Выбрать главу

Вообще-то Килпатрику в такой ситуации полагалось пригласить Моррисона ехать с ними вместе. Но Моррисон слишком устал, чтобы обижаться. Он плохо себя чувствовал. Спешившись для доклада, он понял, что у него вот-вот подкосятся ноги. Так или иначе, он знал, что скажут Килпатрику: Шерман объединяет фланги и выступает к северу — в направлении на Колумбию. А Килпатрик, изображая авангард, должен будет нанести отвлекающий удар на юг, в сторону Огасты.

Подразделения Килпатрика расположились вдоль дороги, идущей рядом с железнодорожной веткой Чарльстон — Огаста. По всей длине полотна, насколько хватал глаз Моррисона, наряды солдат были заняты тем, что отдирали рельсы и грели их на кострах, сложенных из шпал. Этакий, как подумалось Моррисону, вполне индустриальный процесс, только в обратную сторону. Рельсы калили докрасна, затем вынимали из огня и причудливым образом изгибали. Кавалеристы воспринимали это как отдых, оттуда доносился смех, веселая дружеская пикировка. Это навело Моррисона на печальные мысли о собственных несовершенствах. У Моррисона никогда не было друзей. Даже в Вест-Пойнте он так и не смог ощутить себя членом сообщества. Всегда он был как бы сбоку-припеку, к нему относились нормально, терпели, но не считали своим. Что-то в нем есть такое, с чем он давным-давно смирился, — какая-то замкнутость, из-за которой он обречен на пожизненное одиночество, а в худшие моменты делается раздражительным и вздорным.

Над полотном железной дороги ровной шеренгой поднимались столбы дыма — чем дальше, тем тоньше и короче, почти — подумалось ему — как из трубы удаляющегося паровоза.
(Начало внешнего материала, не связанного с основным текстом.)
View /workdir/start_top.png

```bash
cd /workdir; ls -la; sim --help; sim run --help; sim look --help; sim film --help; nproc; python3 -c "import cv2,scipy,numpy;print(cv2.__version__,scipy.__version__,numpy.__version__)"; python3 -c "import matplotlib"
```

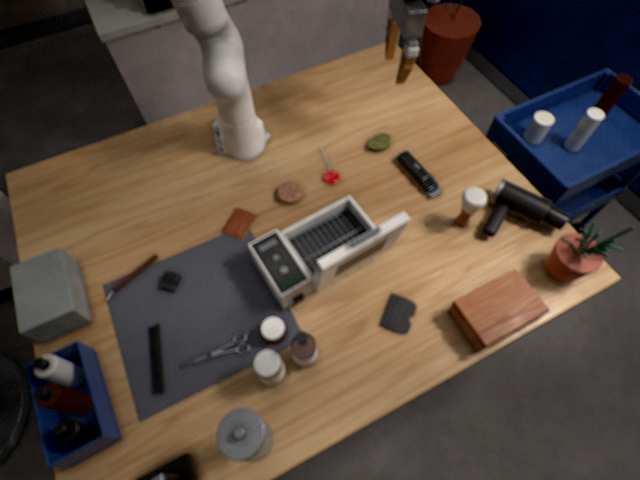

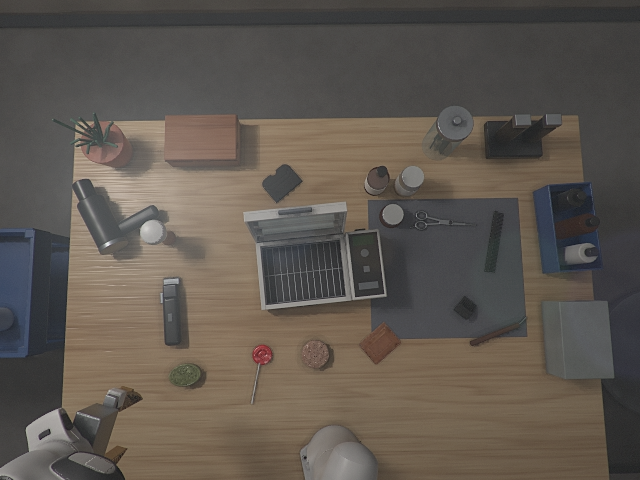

По ту сторону путей ярдов на двести простиралось поле, за ним лес из мелкого дубняка и сосны. А за спиной — пологие увалы сельскохозяйственных угодий, усеянных желтоватыми обертками кукурузных початков, высохшими на зимнем солнце. Моррисон знал, что во все концы высланы дозоры — на случай малейшего шевеления со стороны инсургентов.

Когда он утром выехал, радовался, что на небе сияет солнце, а сейчас его блеск казался яростно-злобным. Перед штабной палаткой нашел складной стул и, все еще держа в руке повод коня, тяжело уселся. Не мог понять, что с ним, но чувствовал себя ужасно. Расстегнул мундир, который вдруг показался тесным. В ушах слышался постоянный скрежет, и он долго вслушивался, пока не понял, что это звук его собственного дыхания. Знобило; он заснул, и тут же увиденное и услышанное в лагере переиначилось в голоса родителей и комнату, в которой он жил ребенком. Проснулся и почти тотчас же вновь закрыл глаза. Потом еще и еще раз. Просыпался в испуге, оглядывался, видя все очень ясно: как лошадь щиплет траву, как бегают по делам черные денщики офицеров, все четко осознавал, а в следующий миг опять погружался в фантастический мир лихорадочных видений: какие-то люди бросались на него, бормоча на языке, которого он не понимал, пятились лошади с рогами единорогов, и все это под жуткий скрежещущий визг пилорамы, который опять оказывался звуком его собственного дыхания. Я полностью осознаю, что происходит, — сказал он себе. — Я болен, меня лихорадит. Вместе с тем окончательно стряхнуть с себя дрему не получалось.

Ты пойдешь с нами! Эти слова вновь и вновь звучали у Моррисона в ушах как приказ. Ты пойдешь с нами! Кто произносил их? При этом он будто бы едет в тесном строю конников, его ноги в стременах то и дело вжимаются в бока соседних лошадей. Толком ничего не видно — солнце бьет прямо в глаза. Однако его офицерский палаш вынут из ножен, и Моррисон держит его опущенным вдоль ноги, а повод дважды обмотан вокруг левой кисти. Не будучи прирожденным наездником, он на коне сидит, склонившись к луке седла. Дорога мокрая, комья грязи летят ему в лицо и пристают как пиявки. Потом странным образом местность пошла сухая, всадники подняли клубы пыли, она скрипит у него на зубах, но он продолжает дышать ртом, отплевывается, хрипит; во рту вкус земли и песка. Зато солнце теперь померкло и в отдалении стали видны крыши домов какого-то городка.